“The role of the artist is to make the revolution irresistible.” -Toni Cade Bambara

I doodled this quote in Lisbon, Portugal while listening to global leaders discuss narrative strategy in the gender justice movement. As UUSC’s Content Creator, I had the distinct privilege of documenting our urgent new event: Converging Futures, 2026.
Leaders from grassroots movements, progressive faith communities, legislative advocacy, and research came together for the 3-day convening. They aimed to establish shared strategies to advance gender justice.
Across the globe, conservative institutions galvanize religious communities to further transphobic, homophobic, and misogynistic agendas. What if leaders from the justice movement and progressive faith communities coordinated more closely to promote trans-affirming, feminist policies and thought?

At Converging Futures, participants leaned into the mobilizing potential of progressive faith spaces, while interrogating religion’s complex relationship to social power. They held panel discussions on the anti-gender movement’s successful strategies and faith-based resistance efforts. Participants broke off into discussion groups organized by focus area and geography. They identified strategic building blocks and future priorities.
The global leaders of Converging Futures will have many more reflections on the work that emerged from the event. As the creative documentarian in attendance, I left Lisbon deeply impacted by the transformative power of collaborative imagination.

At UUSC and in broader movement work, we spend a lot of time talking about imagining a new and better future. When the convening started, many participants shared how tiring it is to continually talk about tomorrow when folks are struggling to survive right now. What’s a liberated future to someone presently incarcerated for migrating? What good is a better tomorrow to someone denied life-saving gender affirming healthcare today?
The justice movement will always navigate the tension of managing both immediate crisis response and long-term, sustainable change. In an era of acute state violence, it is natural to be overwhelmed by the present. Collaborative imagination and creative practices, however, allowed participants to overcome the inundation of crises. They could be present with one another in the convening space. They could build relationships and make strides toward shared strategy, even while carrying trauma and exhaustion.

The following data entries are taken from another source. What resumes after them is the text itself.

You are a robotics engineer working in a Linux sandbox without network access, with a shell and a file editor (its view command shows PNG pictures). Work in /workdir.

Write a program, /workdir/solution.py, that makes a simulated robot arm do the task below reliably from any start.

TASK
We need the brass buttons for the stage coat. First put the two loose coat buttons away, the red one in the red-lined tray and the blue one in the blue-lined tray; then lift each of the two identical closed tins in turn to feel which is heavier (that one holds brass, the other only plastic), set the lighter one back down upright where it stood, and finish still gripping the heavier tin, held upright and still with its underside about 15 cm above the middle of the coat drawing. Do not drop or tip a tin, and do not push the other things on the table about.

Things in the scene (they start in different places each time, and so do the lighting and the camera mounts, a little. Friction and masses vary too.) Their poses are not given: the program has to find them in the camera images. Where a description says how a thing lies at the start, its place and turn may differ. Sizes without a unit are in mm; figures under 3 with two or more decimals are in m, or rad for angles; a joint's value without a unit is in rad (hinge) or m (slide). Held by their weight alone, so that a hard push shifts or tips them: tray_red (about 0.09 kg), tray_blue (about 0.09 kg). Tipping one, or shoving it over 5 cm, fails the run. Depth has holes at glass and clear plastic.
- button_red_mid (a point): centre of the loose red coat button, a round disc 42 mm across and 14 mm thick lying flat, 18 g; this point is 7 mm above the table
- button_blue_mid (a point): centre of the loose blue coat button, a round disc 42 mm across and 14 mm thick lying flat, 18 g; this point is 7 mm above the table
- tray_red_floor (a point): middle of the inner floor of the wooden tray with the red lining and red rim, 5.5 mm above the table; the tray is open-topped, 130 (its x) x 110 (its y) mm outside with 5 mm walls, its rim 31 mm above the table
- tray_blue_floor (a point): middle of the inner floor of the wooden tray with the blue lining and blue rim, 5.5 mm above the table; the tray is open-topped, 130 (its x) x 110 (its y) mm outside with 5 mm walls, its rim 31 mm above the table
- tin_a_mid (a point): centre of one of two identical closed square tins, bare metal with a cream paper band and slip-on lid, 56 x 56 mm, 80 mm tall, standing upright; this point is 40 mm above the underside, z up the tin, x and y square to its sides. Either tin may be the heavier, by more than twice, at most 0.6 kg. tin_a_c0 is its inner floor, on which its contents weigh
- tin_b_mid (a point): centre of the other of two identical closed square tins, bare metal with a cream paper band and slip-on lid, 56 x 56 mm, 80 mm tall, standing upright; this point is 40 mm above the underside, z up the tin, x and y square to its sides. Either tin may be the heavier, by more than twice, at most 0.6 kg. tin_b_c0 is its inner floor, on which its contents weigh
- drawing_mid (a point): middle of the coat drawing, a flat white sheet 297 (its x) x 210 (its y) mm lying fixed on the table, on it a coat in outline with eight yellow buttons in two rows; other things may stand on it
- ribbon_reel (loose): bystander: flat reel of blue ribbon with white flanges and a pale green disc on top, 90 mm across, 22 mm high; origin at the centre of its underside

Convening facilitator Angelika Arutyunova cultivated this creativity by inviting participants to connect with one another through art. Each day started with somatic movement practices and often poetry. Claudia Lopez, a graphic illustrator, captured participant reflections in real time through huge drawings that mapped collaborative thought.
In the meeting space, every table was adorned with a fantastic mess of art supplies. While sharing wisdom and building strategy, participants tore into decorative paper and passed around glue sticks. They collaged. They built towers out of putty. When UUSC staff reorganized the room at the end of each day, we found piles and piles of origami birds.
Hope for the future can be a powerful tool in resistance efforts, but the incredible thing about human imagination is that it transcends time. Creativity doesn’t require that we look forward to innovate; it is just as easily activated by the past.

Throughout the convening, participants invoked the power of memory. They recalled both the recent past and the long history of social resistance and progressive faith. Some participants had five decades of experience in movement work, while others had fewer years but fresher eyes. Participants used collaborative imagination to connect the strategies of the past with the tools of today. Their shared creativity resulted in clear tactics to strengthen and advance the gender justice movement.
The antidote to authoritarianism is not simply imagination. The agendas of transphobia and misogyny are also imaginative, in horrifying ways. If the political right uses their creativity to build violent structures and narratives, we must use ours to develop better approaches to defend and advance gender justice.
As a queer artist working for a human rights organization, I was struck by the power of creative practice at Converging Futures. Collaborative creativity unlocked memories and built relationships. It connected the work of the past to the strategies of today.

The convening reminded me that a feminist future is embodied, imaginative, and collaborative. Creative practices and storytelling are not layered on top of movement strategy; they are core parts of the strategy itself. I have never felt more honored to serve as an artist in movement work, and I’ve never been clearer that my calling is to make the revolution irresistible.